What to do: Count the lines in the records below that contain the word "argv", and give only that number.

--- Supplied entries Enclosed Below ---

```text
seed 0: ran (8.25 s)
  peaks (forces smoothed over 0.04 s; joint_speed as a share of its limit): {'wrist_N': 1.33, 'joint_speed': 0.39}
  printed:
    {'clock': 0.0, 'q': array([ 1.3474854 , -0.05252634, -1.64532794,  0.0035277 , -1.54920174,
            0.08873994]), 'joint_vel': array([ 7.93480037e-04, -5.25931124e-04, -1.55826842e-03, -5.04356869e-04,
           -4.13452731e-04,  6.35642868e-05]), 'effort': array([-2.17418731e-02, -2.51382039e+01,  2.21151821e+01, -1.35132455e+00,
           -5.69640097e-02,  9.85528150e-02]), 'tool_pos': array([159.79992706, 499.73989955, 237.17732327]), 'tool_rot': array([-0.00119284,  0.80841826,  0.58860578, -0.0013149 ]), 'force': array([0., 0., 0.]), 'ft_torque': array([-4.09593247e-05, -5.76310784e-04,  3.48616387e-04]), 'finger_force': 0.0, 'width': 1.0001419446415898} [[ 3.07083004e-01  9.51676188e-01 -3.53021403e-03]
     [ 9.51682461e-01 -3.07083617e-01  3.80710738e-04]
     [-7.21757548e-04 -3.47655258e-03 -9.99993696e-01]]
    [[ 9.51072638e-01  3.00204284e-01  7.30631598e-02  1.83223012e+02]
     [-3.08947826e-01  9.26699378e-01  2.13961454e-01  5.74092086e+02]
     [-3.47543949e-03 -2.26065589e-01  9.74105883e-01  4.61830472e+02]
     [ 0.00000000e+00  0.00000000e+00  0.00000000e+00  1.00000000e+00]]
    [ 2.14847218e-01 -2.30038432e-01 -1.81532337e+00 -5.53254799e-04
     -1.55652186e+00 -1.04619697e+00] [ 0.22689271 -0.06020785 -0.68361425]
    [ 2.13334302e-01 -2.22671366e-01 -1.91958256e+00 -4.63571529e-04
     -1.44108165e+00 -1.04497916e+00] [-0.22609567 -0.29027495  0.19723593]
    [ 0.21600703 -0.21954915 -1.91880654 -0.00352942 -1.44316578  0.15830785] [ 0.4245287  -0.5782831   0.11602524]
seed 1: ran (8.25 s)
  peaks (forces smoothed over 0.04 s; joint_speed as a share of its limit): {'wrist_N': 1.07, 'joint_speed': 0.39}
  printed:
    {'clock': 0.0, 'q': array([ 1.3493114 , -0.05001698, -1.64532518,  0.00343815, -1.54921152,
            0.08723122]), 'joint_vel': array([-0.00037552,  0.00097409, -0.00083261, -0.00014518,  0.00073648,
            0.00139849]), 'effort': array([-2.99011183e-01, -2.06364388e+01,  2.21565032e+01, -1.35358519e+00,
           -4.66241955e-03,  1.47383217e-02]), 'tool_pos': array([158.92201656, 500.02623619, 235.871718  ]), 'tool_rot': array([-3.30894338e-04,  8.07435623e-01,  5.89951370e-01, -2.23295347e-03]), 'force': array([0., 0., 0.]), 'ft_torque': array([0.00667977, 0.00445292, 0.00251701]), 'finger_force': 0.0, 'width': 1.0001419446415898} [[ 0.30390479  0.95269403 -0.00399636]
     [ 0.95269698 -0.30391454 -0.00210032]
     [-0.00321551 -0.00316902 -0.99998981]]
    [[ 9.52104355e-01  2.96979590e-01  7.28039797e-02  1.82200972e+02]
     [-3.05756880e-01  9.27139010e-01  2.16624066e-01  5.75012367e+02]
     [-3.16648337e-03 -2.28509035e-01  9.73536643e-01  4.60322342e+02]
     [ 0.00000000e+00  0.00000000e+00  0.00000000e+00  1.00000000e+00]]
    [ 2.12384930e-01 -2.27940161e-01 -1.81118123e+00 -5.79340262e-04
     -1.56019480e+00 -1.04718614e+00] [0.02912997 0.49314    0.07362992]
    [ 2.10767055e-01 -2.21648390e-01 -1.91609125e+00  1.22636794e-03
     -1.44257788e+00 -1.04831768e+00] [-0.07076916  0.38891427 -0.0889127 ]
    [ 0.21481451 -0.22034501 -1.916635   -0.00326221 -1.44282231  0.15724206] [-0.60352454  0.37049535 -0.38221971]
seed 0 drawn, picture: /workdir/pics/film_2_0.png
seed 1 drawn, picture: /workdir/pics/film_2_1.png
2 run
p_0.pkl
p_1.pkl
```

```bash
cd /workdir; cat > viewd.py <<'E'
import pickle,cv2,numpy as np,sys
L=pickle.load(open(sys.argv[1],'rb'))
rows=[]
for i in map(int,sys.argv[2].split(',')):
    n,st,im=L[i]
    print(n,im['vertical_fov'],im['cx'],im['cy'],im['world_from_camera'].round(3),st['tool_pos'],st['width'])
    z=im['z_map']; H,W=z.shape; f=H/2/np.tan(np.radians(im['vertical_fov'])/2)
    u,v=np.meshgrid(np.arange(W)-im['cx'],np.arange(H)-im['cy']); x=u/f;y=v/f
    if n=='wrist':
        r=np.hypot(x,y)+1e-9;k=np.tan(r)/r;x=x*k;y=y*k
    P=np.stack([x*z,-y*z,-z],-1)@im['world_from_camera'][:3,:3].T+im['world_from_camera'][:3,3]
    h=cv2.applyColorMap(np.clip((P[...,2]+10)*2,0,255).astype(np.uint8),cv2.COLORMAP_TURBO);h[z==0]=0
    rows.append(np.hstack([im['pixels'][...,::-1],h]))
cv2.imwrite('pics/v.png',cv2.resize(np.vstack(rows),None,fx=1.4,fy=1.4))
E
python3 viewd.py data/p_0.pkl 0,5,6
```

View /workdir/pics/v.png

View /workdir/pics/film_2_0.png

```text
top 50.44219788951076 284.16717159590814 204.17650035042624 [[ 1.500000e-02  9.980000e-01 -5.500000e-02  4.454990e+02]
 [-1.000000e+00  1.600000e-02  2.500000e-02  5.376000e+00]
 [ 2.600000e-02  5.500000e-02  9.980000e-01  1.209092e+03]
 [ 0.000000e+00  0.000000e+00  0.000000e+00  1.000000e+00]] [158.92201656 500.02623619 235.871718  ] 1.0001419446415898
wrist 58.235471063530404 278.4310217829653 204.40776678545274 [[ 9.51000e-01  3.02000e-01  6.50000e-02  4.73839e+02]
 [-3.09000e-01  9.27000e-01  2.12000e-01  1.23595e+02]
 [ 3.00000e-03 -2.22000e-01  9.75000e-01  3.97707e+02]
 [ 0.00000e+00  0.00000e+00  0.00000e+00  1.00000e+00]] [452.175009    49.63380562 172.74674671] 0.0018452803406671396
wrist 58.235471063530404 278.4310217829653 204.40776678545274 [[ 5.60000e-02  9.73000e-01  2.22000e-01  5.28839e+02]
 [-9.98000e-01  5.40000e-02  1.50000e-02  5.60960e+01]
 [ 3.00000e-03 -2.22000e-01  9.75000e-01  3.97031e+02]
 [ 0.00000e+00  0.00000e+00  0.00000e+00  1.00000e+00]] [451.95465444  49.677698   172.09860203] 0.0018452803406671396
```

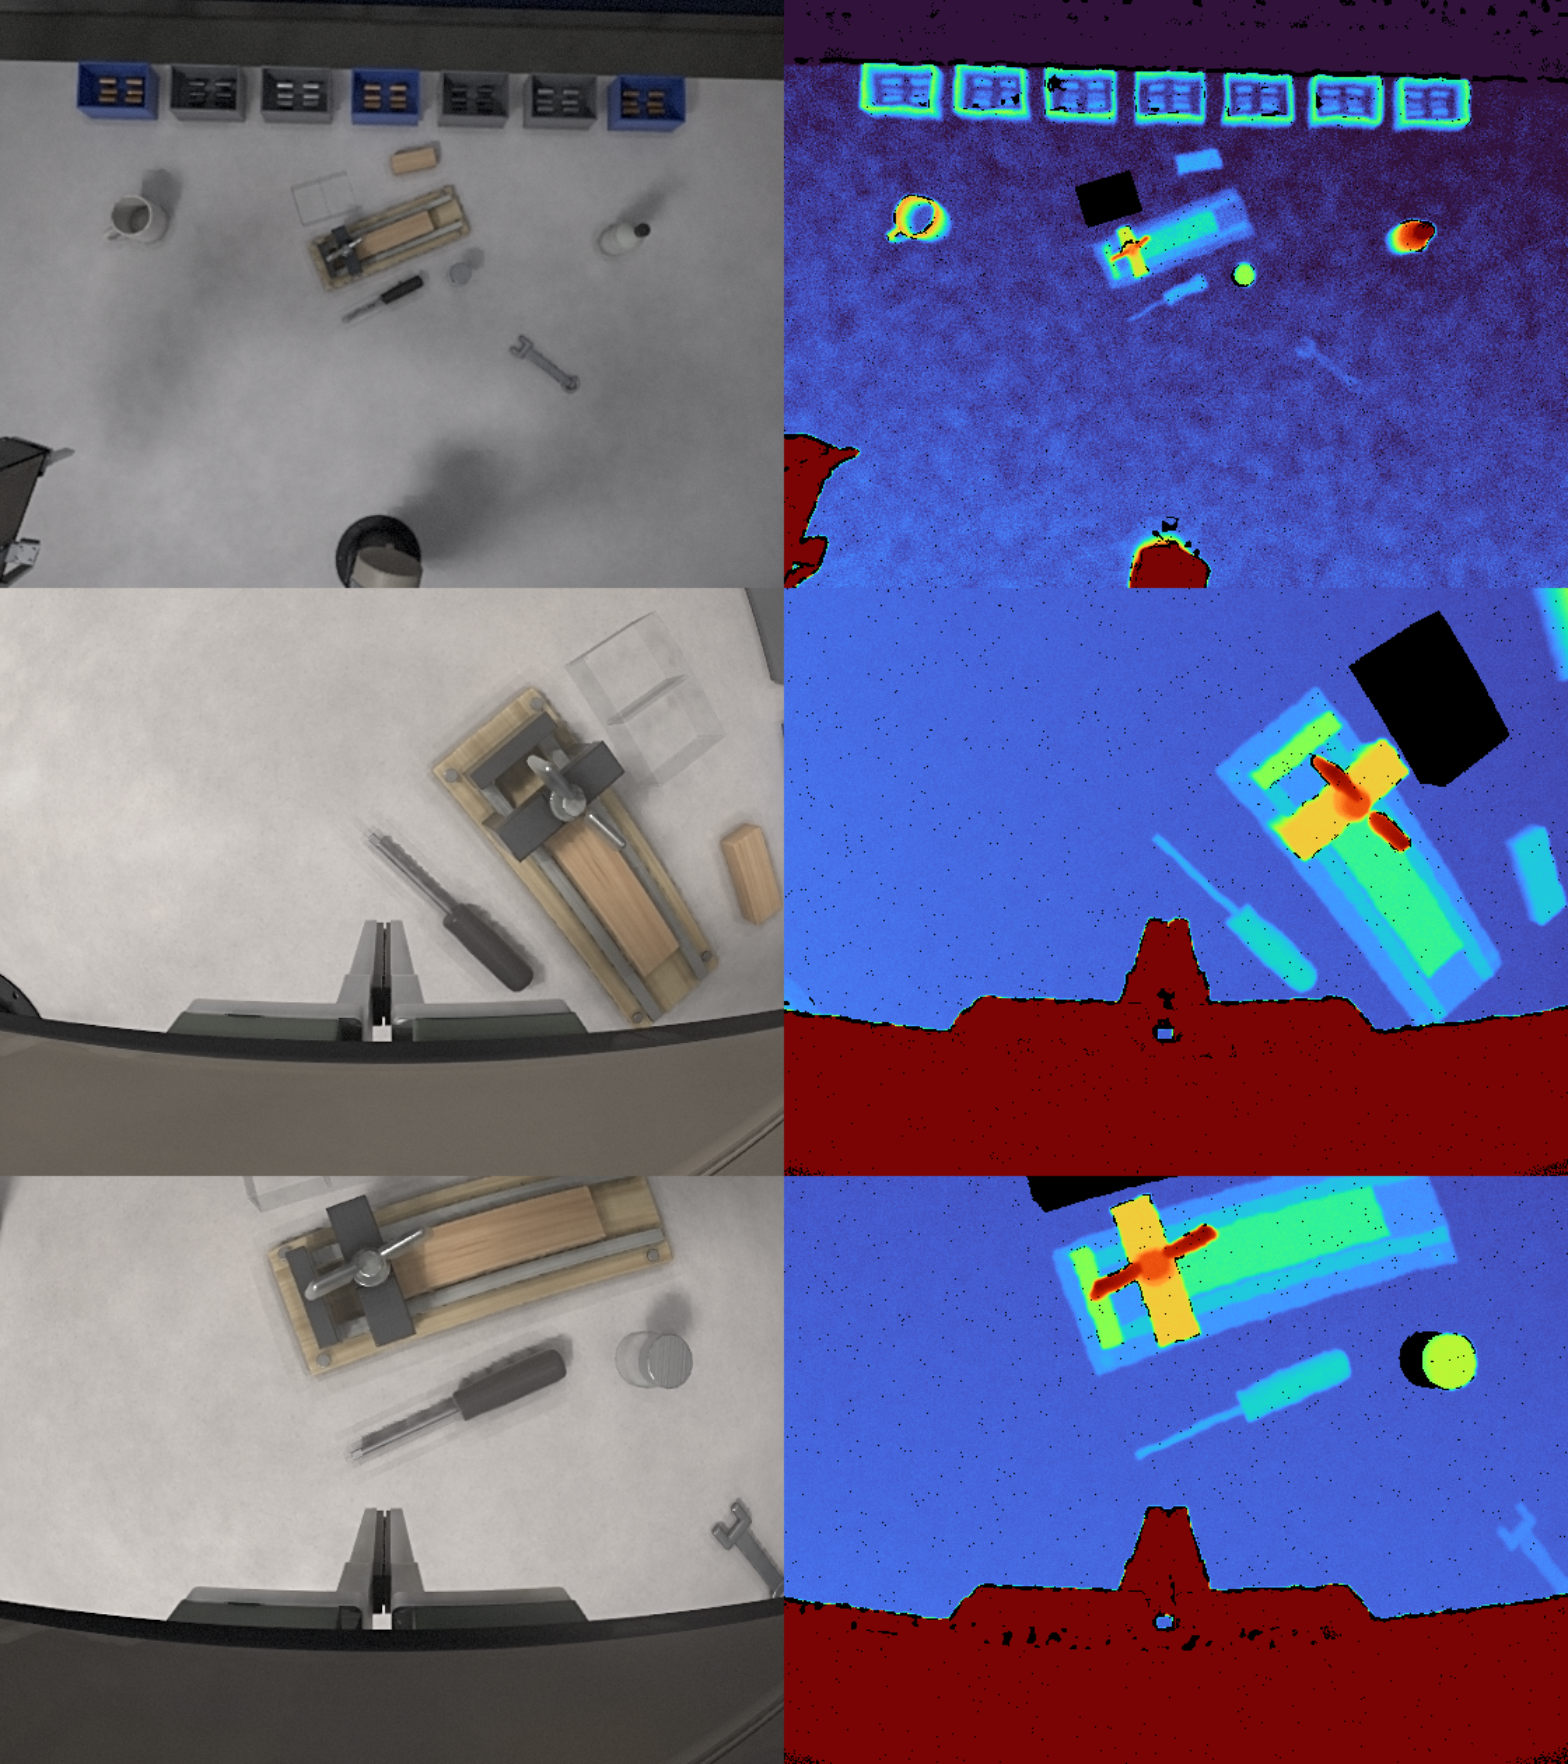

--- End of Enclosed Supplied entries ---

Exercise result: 2